Saturday, May 14, 2016

Everything I Know About Surviving Middle School I Learned from a Middle Grade Novel

Because I focus almost exclusively on realistic fiction written for children, there aren't many fictional worlds in the books I read that are all that different from the real world that I live in. But there is one world which, no matter the character, no matter the time and geographical location, is difficult to survive. That is the world of middle school. I have read what probably amounts to hundreds of middle grade novels set in middle school, and many of them have similar themes and messages. Today, I'd like to share a few things young readers can learn from these books about surviving middle school.

Tell the truth.

Lying is a big problem for many fictional middle schoolers. Often kids lie to impress a potential boyfriend/girlfriend, like Kevin Spencer who lies to get out of class in order to get closer to his crush, Tina, or Cici Reno, who pretends to be someone else on Twitter in order to get the attention of the boy she likes. Other characters lie to manipulate situations, like Avery from Fake Me a Match by Lauren Barnholdt, who tries to win over her stepsister by rigging a matchmaking service to pair her with her crush, or Sadie from Peanut, who invents a peanut allergy in order to make herself seem more interesting. There are even characters who lie to cover up what they've done, such as Thad in How to Break a Heart. In all of these situations, though, the lies snowball to the point where they take over the characters' lives and eventually, the awful truth comes out in an awkward and difficult confrontation. 

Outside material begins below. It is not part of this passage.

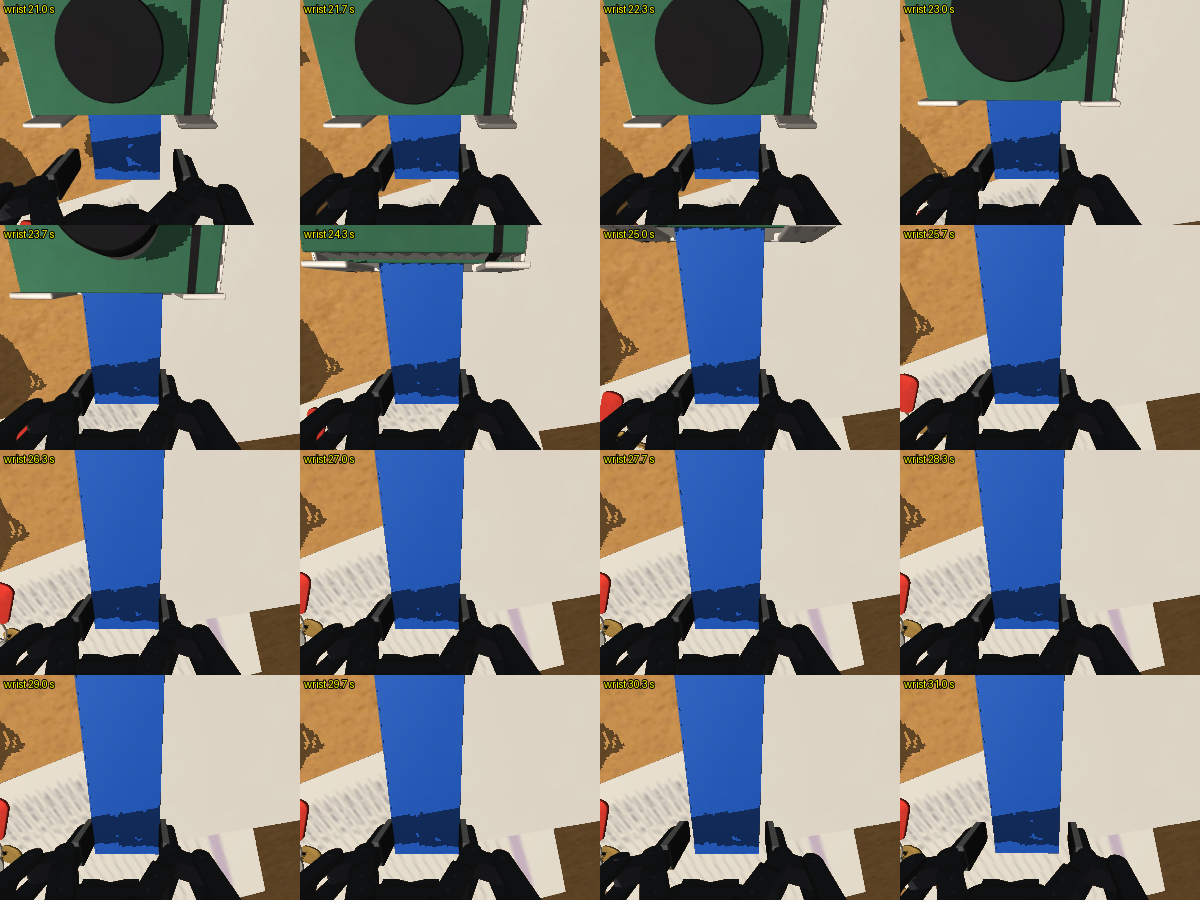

Make friends who share your interests. 

I have to admit that the ease with which girls find like-minded friends in fictional middle schools is not always believable. I really didn't have friends during middle school at all, so this idea that you could walk into the cafeteria (or detention, or an after school club meeting) and immediately find your tribe sometimes makes me roll my eyes. But it's definitely worked in series like How to Survive Middle School, Annabelle Unleashed, The Odd Squad, The Snob Squad, and Nerd Girls. Personally, though, I think Jamie's friendship with Isabella in the Dear Dumb Diary books is much closer to the truth for most middle schoolers.

Don't bring your diary to school. 

Harriet from Harriet the Spy learned the hard way what happens when you write down blunt observations of your classmates and those words fall into the wrong hands. Still, that hasn't stopped other fictional characters from keeping diaries and bringing them to school. In both Mackenzie Blue and  This is All Your Fault, Cassie Parker, diaries are stolen and shared with the very people from whom they should have been kept most secret. If a middle schooler is going to share her innermost thoughts, it is best to do so at home, and then hide the evidence!

Don't over-emphasize popularity. 

Many, many protagonists in novels about middle school worry about their popularity, but whether they lose it, experience it temporarily, or can't even achieve it in the first place, they eventually realize that being well-liked by many people is not as satisfying as have one or two close friends. This common theme runs through many popular series: Dork Diaries, Popularity Papers, The Classroom and The Winnie Years, as well as in titles like Always, AbigailMission (Un)popular, and Pack of Dorks.